Monday, January 4, 2021

Film review: Where Danger Lives (1950)


 This should be great: it's got Robert Mitchum!  It's got Claude Rains!  It's got the cinematographer behind my favorite English Hitchcocks!  It's a film noir, with a femme fatale and lots of inky blacks and stark lighting!  


But... it's let down by a poor plot and in general not-great writing.  The main reason people talk about this film is that it was produced when Howard Hughes was in charge of the studio, and Faith Domergue was his girlfriend that he'd promised to make famous.  Despite that, I think she does a creditable job here and is not the reason the movie fails to ignite.  She's rather strange-looking, too, although from some angles she's very striking, and actually given that [SPOILER ALERT] she's supposed to be a little bit c-r-a-z-y, her kind of starey eyes work well.  Here's the basic plot: Mitchum opens the film as a do-gooder doctor, telling stories about Elmer the Elephant to a little girl on an iron lung while his intended, Julie the nurse (the alternative title for the film is "A White Rose for Julie") looks on dotingly.  (This is part of the problem of the movie: Mitchum took the role because he was bored of constantly playing mournful hoodlums, but let's face it, if he's not playing mournful hoodlums (or even better, psychotic killers, a la Night of the Hunter or Cape Fear) he's wasted.  We don't want or need him to expand his range.  Especially when the doctor is called "Jeff.") 


But just as he's trying to go home for the night after a long shift, he is pulled back into surgery for a suicide attempt, who turns out to be his undoing.  It's "Margo" (Domergue), who is dropped off by a nervous-looking man who vanishes, and then she vanishes herself the next morning, although she sends him a wire telling him to meet her at an address.  Having broken a date with Julie for the surgery, Jeff proceeds to break another one to visit the mysterious Margo.  It turns out she lives in a mansion with a butler (and a cat that meows to be let in, but, the butler insists, belongs to next door and shouldn't be allowed in.  Margo makes it plain that she will do herself harm unless he stays with her.  Cut to a while later and Jeff can no longer even be bothered to tell Elmer stories to the iron lung girl, so ensnared is he by Margo's feminine wiles.  But as they are just about to begin their meal at the over-the-top Hawaiian-themed restaurant, she informs him that her father, whose house and butler it really is, has suddenly returned and demanded that she accompany him to Nassau for her health, and that she has to go now.  He is dumbstruck, but a couple of deceptively-strong coconut cocktails inside him, he decides to go over there and tell the old man to cut the umbilical cord (so to speak).  The "old man" is of course Claude Rains, and he welcomes Jeff into his home and listens to his tirade with a slight sardonic smile (as only Claude Rains can), only interrupting him mildly, long after Jeff has professed his love for Margo and said that they'd been meeting for weeks, "I wish you'd stop calling me her father, I happen to be her husband."  Da da DAAH!  This is but the first of the reveals this film drops about Margo.  Jeff (still very woozy) is disgusted at Margo and storms out, despite her insisting she doesn't love her husband and can't live without him, but is brought short on the front path by Margo's scream.  He runs back in to find her clutching one earring, covered in blood, that she says the husband ripped out of her ear.  

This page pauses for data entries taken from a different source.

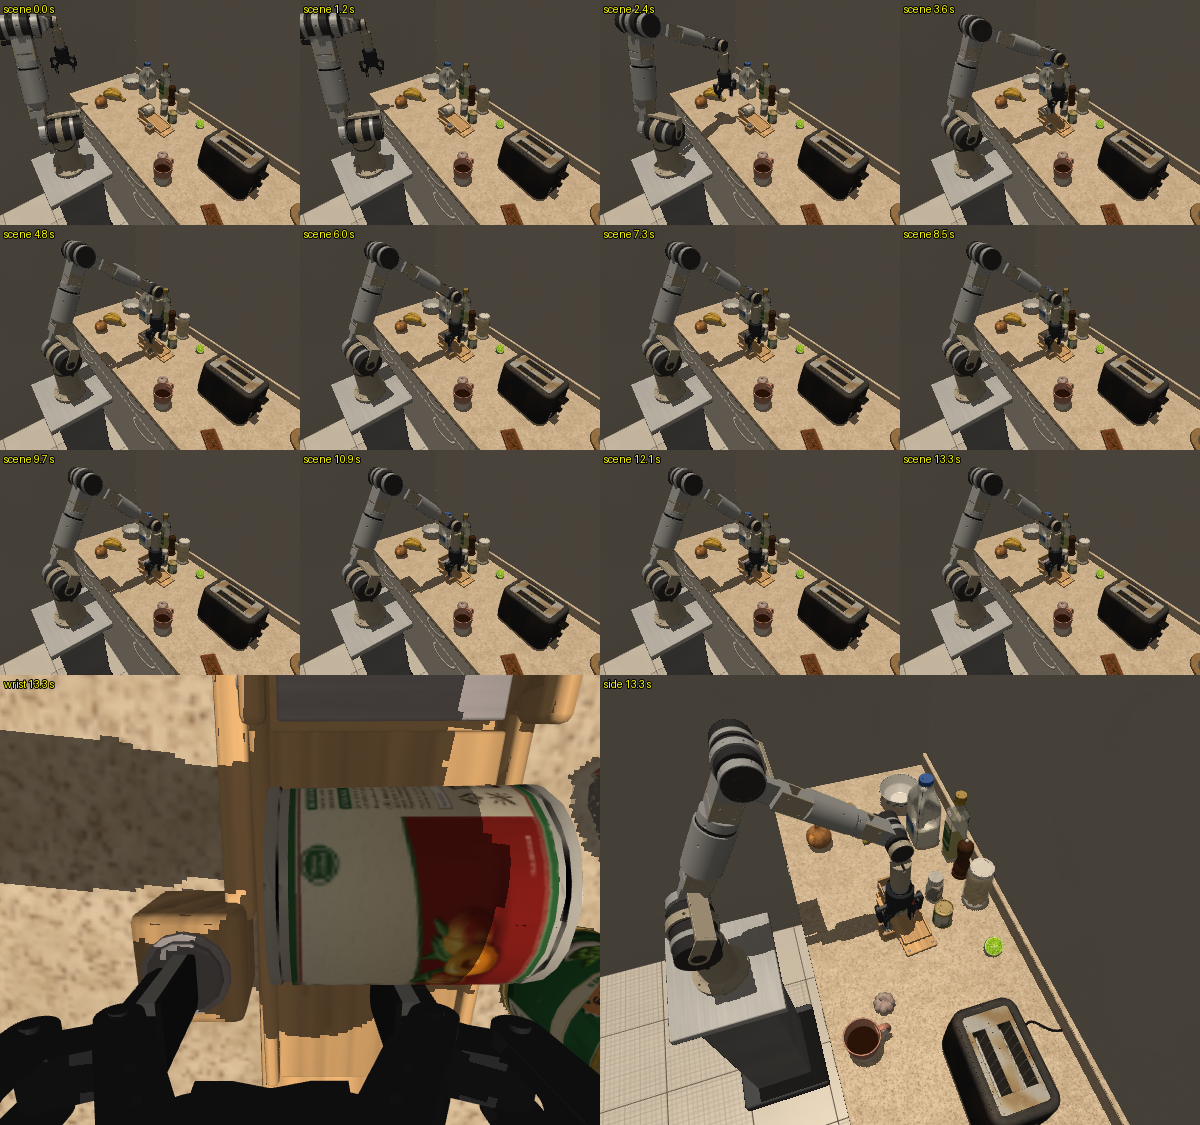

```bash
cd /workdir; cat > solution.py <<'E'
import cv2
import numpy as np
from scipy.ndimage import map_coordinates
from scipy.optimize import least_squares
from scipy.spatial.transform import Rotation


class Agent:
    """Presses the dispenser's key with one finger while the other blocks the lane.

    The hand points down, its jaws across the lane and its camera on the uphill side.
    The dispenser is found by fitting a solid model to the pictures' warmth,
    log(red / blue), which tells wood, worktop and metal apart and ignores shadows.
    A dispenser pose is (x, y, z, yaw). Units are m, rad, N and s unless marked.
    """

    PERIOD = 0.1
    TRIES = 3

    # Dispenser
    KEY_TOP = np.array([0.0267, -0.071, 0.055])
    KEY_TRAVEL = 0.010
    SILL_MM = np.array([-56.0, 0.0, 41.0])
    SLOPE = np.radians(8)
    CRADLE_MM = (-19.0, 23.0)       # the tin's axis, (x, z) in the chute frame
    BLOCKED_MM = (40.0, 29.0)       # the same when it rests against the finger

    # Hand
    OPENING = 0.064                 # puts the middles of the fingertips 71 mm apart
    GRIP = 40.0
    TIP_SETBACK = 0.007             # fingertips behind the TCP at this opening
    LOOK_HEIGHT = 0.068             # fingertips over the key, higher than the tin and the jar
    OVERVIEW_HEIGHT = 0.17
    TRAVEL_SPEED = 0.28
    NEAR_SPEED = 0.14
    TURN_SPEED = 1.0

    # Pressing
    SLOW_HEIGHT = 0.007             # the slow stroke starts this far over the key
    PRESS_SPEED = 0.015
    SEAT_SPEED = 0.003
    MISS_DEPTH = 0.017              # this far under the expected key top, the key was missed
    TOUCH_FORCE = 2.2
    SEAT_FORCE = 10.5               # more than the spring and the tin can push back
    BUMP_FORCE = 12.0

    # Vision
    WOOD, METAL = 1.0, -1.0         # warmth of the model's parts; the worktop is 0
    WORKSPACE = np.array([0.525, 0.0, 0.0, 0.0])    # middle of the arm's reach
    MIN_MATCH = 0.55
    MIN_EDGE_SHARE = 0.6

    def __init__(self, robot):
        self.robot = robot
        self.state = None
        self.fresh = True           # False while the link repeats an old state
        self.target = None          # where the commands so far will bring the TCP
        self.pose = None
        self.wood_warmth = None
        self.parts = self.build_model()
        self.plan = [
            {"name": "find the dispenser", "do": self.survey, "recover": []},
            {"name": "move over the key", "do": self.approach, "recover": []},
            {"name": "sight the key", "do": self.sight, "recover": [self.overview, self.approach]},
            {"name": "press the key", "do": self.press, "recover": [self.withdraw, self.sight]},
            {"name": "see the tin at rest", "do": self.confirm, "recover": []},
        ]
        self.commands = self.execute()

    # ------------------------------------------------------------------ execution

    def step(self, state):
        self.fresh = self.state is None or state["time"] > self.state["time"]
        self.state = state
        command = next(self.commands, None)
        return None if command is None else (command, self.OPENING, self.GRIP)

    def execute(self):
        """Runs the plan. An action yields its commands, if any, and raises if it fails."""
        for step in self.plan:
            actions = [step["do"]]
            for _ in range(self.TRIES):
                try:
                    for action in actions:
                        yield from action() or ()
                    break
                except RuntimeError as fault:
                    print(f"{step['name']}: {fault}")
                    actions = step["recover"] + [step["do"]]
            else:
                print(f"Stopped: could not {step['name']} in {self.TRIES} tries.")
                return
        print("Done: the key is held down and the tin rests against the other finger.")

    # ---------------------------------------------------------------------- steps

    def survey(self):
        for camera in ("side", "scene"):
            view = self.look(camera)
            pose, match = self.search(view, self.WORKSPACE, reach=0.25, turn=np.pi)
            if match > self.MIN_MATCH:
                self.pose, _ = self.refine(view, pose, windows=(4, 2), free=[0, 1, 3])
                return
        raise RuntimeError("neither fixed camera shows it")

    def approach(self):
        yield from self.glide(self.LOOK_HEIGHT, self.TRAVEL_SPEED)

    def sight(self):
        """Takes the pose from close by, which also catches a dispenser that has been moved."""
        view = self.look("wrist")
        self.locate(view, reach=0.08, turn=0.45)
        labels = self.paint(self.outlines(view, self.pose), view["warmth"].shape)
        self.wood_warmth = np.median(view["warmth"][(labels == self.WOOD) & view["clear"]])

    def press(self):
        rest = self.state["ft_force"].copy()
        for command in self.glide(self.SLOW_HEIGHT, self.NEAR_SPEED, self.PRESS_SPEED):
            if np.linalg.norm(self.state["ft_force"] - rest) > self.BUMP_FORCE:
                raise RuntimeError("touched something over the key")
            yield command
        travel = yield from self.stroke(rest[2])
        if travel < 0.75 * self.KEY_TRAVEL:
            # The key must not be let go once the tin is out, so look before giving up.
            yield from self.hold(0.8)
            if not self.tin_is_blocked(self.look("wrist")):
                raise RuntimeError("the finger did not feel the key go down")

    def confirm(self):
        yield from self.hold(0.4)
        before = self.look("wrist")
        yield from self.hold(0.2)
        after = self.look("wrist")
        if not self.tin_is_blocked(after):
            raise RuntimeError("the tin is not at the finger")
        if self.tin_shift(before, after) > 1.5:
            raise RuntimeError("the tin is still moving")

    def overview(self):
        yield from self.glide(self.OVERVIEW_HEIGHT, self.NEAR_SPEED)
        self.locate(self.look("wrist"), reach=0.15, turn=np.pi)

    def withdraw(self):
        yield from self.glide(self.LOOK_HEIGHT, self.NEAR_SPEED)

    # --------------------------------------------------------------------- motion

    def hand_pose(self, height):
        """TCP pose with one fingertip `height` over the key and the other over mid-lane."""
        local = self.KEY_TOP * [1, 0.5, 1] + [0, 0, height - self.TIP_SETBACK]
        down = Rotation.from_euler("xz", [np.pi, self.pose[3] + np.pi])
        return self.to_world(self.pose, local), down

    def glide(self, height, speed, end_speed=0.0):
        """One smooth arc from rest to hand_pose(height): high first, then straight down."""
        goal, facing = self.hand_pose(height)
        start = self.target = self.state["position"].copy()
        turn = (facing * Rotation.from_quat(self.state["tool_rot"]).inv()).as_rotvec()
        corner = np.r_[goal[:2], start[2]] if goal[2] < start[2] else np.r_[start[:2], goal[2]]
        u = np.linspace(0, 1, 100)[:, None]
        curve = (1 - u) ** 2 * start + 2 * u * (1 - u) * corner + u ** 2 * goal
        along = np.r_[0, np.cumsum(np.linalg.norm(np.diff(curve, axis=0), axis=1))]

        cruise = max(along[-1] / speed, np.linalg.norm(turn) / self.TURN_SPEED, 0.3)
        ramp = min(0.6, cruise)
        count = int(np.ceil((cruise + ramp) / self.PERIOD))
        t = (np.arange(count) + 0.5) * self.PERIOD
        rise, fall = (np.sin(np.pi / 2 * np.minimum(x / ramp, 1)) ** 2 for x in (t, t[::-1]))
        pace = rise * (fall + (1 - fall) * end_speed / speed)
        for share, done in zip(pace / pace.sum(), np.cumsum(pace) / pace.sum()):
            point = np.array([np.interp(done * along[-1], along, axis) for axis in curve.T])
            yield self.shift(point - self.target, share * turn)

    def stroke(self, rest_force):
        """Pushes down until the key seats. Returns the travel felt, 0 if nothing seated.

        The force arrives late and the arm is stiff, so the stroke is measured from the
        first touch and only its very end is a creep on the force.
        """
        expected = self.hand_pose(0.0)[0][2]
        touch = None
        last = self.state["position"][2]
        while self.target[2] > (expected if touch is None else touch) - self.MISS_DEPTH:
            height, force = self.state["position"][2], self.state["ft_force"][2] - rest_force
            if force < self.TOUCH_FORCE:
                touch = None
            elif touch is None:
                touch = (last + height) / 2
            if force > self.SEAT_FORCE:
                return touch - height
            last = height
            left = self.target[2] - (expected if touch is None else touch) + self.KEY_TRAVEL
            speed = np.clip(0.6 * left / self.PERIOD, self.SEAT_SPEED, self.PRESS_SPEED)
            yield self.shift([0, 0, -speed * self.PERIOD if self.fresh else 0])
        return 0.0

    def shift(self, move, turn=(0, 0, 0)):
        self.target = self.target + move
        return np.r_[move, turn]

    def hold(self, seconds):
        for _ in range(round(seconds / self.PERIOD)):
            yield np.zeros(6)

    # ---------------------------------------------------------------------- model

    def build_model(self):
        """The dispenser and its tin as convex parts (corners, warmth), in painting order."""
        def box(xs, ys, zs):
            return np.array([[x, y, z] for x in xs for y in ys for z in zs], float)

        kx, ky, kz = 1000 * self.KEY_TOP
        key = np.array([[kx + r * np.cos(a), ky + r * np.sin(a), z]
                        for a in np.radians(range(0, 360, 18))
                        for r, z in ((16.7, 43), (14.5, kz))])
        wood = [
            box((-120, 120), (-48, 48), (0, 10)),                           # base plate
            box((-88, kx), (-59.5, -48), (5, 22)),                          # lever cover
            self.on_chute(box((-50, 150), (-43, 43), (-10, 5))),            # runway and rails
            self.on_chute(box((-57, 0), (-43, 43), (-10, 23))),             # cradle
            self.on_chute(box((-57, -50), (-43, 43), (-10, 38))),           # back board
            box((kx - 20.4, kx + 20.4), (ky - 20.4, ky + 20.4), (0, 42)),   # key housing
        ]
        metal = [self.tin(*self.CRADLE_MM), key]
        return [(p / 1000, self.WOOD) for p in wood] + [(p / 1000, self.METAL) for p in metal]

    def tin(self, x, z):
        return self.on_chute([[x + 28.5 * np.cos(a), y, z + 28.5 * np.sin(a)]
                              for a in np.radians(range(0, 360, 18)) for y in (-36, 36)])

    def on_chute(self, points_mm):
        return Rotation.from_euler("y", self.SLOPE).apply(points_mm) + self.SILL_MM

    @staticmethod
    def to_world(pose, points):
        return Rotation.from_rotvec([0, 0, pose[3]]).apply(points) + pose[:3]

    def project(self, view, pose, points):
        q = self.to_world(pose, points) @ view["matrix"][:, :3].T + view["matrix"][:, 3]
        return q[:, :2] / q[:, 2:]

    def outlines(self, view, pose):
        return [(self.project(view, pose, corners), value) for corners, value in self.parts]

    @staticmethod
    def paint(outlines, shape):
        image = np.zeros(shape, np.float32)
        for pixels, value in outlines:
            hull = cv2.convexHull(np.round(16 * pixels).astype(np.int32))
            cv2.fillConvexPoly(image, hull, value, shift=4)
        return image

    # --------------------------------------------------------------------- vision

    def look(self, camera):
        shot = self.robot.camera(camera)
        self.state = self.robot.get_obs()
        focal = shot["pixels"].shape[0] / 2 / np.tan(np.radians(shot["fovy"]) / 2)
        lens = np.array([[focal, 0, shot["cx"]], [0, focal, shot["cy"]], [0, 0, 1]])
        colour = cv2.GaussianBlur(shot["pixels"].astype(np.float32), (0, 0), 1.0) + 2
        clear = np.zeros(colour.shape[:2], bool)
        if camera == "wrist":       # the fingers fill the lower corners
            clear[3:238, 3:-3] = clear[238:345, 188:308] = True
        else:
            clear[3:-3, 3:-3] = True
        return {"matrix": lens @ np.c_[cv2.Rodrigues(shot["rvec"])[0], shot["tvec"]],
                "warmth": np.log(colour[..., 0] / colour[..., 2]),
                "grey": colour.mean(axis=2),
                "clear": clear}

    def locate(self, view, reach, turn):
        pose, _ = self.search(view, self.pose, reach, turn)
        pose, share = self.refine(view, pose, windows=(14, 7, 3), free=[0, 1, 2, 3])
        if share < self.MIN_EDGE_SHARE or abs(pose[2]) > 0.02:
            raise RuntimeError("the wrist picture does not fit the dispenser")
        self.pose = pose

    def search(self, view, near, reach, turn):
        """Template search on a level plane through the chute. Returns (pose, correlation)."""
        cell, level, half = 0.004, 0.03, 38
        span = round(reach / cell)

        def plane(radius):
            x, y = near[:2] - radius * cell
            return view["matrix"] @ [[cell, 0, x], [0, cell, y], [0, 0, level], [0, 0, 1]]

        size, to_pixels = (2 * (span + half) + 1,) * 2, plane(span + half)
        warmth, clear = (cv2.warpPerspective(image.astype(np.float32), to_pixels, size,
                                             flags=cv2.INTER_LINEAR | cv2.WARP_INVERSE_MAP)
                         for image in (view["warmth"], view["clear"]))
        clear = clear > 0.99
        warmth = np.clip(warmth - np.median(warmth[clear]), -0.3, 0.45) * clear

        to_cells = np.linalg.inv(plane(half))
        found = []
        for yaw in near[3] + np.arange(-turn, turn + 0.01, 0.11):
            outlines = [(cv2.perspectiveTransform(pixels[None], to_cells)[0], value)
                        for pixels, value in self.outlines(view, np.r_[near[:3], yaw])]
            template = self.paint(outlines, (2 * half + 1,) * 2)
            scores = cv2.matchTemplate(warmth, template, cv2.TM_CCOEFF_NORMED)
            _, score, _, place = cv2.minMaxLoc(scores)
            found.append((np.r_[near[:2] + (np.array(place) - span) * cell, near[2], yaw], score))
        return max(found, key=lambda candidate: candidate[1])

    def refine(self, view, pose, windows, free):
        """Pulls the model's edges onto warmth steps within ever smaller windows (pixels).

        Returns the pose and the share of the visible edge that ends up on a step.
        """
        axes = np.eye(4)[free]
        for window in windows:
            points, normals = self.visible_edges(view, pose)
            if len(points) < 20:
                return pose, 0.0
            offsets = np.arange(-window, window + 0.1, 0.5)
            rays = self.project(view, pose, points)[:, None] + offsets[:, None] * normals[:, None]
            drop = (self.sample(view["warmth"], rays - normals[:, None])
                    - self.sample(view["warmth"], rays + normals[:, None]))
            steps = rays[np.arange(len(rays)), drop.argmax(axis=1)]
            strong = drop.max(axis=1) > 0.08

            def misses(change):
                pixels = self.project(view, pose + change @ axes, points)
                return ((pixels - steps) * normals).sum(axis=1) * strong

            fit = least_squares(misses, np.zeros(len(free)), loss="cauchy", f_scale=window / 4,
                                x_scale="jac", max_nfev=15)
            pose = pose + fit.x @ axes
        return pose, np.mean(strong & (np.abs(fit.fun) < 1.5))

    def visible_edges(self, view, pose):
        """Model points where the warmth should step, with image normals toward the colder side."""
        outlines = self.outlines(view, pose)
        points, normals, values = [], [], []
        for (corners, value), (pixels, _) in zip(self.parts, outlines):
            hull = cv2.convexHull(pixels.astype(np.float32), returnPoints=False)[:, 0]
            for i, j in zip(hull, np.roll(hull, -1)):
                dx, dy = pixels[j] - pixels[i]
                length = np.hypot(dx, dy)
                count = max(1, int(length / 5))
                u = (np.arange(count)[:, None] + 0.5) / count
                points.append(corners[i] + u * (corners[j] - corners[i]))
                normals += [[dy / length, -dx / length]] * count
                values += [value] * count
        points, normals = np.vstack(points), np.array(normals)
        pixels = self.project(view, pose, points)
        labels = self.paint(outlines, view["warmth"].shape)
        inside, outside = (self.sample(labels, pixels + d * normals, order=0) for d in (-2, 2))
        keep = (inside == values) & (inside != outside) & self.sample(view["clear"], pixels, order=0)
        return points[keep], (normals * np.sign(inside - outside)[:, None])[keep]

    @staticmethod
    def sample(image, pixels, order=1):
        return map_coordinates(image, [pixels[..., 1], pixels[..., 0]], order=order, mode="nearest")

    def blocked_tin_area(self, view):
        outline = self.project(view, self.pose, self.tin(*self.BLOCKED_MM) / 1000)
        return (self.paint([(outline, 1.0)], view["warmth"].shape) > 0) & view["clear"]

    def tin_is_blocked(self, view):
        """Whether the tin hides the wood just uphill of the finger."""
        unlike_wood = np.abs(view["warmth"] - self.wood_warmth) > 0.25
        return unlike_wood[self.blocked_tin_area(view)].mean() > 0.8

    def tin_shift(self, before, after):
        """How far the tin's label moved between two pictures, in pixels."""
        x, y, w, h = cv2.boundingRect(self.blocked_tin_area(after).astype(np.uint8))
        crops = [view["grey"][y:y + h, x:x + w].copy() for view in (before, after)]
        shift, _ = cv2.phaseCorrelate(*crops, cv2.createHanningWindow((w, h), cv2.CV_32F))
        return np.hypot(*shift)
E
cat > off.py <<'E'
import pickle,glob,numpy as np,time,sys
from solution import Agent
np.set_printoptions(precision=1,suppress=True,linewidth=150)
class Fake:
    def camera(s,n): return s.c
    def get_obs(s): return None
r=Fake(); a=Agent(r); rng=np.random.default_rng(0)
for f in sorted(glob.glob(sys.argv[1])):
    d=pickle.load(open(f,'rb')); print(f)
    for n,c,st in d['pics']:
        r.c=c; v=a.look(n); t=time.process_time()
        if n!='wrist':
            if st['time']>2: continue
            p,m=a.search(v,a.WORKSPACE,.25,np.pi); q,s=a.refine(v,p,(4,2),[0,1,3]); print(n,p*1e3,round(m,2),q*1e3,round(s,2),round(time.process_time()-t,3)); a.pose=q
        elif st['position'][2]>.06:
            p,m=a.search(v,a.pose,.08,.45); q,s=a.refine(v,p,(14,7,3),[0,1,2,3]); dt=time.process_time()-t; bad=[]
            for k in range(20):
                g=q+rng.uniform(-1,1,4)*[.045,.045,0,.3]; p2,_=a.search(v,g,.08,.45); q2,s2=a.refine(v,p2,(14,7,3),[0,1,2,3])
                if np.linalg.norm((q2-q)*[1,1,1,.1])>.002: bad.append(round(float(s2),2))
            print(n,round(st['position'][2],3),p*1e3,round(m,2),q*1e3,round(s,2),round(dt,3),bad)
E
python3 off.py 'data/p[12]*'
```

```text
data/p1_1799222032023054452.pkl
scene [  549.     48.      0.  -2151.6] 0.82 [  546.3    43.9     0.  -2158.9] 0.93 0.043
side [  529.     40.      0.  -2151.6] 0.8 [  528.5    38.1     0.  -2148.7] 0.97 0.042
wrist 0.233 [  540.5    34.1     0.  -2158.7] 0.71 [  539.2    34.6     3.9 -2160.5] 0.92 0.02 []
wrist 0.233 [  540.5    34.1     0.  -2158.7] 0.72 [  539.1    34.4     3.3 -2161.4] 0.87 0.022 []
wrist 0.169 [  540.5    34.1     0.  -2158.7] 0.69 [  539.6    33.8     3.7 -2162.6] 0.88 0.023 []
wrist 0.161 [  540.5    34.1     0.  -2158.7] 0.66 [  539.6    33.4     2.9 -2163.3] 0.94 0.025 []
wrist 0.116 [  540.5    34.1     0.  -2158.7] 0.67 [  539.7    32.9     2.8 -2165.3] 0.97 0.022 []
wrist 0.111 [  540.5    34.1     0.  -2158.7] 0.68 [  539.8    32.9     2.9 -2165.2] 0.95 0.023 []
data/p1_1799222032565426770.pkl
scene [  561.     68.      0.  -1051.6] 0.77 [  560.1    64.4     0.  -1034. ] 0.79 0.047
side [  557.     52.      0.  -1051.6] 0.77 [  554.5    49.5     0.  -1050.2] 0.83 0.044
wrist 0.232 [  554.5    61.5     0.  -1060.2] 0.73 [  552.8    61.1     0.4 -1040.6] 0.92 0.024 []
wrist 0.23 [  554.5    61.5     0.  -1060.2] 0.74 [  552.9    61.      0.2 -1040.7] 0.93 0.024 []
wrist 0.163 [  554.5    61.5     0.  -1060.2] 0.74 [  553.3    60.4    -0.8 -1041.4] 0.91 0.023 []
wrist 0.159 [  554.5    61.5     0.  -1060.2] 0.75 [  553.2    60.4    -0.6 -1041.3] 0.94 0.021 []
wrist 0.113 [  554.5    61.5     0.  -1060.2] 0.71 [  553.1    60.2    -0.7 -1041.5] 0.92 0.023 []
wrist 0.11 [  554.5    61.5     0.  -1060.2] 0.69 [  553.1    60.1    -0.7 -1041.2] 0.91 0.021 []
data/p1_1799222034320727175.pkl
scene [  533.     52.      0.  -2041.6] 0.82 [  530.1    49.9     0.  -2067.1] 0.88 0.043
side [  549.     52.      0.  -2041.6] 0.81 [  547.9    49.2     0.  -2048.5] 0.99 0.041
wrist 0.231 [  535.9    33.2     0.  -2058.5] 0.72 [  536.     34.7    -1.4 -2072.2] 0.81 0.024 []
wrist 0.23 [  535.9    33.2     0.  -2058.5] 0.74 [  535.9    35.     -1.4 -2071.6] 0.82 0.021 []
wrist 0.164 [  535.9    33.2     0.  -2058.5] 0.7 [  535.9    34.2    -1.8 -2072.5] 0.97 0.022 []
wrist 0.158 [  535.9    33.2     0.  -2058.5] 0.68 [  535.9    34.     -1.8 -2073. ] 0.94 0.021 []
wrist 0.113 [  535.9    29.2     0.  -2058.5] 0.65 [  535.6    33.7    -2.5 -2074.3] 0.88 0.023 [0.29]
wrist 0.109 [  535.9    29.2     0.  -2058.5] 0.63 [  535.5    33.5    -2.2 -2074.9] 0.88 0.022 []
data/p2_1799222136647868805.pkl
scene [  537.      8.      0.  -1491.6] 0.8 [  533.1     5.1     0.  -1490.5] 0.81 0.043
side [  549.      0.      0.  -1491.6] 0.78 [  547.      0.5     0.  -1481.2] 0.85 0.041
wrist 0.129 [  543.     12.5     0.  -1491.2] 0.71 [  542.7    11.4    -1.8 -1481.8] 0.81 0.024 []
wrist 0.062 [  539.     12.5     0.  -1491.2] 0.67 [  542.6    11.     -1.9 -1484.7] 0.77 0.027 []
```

A scuffle ensues during which Rains hits Jeff pretty hard with a poker, and Jeff knocks him out with a punch.  Jeff is now even woozier but tells Margo that he will go get some water to wake the husband up.  However, as he's trying to clear his head under the tap in the ornate bathroom, Margo calls for help and he staggers back to find that the husband is dead.  Margo says it's because he hit his head on the fireplace on the way down.  Jeff has also worked out that he is concussed and will probably lapse into a coma in about 30 hours, but is convinced by Margo to use the tickets to Nassau to escape the scene, as the servants are all away for the weekend and the corpse won't be discovered until Monday.  Jeff would probably object if he weren't knocked silly, but goes along.  However, as they are waiting at the airport, a call goes out for Mr. Lannington (the husband) and Margo sees police waiting at the desk, and decides that they should drive to Mexico by car.  It turns out that they just had a message to deliver to Claude Rains, and almost certainly wouldn't've known that Jeff wasn't him, and this is the first of a couple of false alarms that spook the runaway couple unnecessarily.  The rest of the movie is a couple-on-the-lam movie, with the twist that Margo is hiding something from Jeff, and won't let him listen to the radio to hear the news about what's happening.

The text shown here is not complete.